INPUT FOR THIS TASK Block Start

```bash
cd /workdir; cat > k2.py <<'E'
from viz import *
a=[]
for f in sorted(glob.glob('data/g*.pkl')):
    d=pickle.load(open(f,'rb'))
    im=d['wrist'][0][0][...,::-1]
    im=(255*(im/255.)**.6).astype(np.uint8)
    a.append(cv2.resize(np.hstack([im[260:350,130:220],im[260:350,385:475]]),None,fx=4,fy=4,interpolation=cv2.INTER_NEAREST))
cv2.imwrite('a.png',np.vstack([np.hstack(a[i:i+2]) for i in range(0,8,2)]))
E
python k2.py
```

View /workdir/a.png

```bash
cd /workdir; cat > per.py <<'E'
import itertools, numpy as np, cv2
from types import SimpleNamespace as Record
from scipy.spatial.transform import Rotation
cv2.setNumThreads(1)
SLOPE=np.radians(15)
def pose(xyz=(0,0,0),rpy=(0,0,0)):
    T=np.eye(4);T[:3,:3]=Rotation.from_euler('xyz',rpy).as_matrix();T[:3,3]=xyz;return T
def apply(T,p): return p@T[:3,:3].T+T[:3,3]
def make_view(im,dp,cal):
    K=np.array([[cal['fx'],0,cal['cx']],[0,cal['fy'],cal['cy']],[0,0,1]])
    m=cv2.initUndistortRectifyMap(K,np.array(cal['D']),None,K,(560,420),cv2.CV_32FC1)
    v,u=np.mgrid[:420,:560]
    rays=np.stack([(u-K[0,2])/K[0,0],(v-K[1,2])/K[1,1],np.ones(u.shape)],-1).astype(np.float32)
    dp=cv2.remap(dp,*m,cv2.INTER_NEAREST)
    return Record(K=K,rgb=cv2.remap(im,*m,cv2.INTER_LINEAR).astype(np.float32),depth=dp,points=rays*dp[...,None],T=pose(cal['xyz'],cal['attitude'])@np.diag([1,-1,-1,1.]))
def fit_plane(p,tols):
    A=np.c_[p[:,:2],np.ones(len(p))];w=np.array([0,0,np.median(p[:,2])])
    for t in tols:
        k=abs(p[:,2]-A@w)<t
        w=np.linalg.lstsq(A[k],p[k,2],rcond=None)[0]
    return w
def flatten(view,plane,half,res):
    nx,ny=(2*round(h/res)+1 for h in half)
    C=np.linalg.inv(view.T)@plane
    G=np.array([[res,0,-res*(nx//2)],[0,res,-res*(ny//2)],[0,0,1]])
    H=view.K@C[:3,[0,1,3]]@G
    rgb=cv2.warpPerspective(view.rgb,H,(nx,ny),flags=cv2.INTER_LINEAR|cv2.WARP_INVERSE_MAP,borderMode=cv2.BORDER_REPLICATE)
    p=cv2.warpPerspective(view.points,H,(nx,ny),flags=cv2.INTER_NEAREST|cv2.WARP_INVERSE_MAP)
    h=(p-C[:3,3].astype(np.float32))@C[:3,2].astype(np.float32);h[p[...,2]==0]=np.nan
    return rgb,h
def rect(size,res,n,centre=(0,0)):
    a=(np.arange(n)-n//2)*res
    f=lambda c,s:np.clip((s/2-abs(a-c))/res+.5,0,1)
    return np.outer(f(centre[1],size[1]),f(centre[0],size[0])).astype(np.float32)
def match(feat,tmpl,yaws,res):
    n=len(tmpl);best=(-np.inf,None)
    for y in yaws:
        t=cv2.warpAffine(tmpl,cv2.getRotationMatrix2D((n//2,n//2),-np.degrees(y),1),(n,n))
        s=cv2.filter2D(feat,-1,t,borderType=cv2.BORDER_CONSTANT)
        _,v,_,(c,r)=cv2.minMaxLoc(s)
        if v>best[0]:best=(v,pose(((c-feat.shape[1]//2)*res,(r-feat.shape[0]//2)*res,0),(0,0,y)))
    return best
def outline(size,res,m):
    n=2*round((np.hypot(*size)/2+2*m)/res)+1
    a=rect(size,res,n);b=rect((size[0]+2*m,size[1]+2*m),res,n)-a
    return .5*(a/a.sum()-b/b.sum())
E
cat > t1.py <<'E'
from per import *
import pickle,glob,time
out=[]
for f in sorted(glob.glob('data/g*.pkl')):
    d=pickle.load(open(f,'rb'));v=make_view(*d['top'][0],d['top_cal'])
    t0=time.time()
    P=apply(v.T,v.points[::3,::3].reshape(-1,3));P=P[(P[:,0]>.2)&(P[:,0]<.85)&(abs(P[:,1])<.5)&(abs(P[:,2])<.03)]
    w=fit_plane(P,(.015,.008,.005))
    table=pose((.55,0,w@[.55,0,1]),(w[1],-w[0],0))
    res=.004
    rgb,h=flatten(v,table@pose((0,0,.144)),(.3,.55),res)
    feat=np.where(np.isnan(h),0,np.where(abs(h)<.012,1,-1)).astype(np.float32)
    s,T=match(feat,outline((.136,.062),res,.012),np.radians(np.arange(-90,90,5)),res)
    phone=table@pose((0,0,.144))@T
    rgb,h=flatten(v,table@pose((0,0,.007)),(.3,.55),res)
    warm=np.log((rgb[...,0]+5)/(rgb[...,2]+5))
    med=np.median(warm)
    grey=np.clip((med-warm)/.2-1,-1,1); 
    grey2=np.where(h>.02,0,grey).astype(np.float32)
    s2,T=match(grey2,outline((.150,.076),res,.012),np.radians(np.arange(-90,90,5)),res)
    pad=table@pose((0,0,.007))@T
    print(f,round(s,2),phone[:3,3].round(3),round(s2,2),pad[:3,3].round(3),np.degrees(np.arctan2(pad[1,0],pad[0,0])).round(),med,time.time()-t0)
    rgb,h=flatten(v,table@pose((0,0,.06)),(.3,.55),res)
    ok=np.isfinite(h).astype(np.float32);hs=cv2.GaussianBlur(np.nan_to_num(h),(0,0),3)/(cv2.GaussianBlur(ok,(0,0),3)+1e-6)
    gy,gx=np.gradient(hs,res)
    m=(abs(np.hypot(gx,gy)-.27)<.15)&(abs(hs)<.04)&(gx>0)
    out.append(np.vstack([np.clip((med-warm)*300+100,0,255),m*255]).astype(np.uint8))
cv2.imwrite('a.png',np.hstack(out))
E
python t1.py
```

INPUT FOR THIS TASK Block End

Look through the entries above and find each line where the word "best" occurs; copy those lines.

    n=len(tmpl);best=(-np.inf,None)
        if v>best[0]:best=(v,pose(((c-feat.shape[1]//2)*res,(r-feat.shape[0]//2)*res,0),(0,0,y)))
    return best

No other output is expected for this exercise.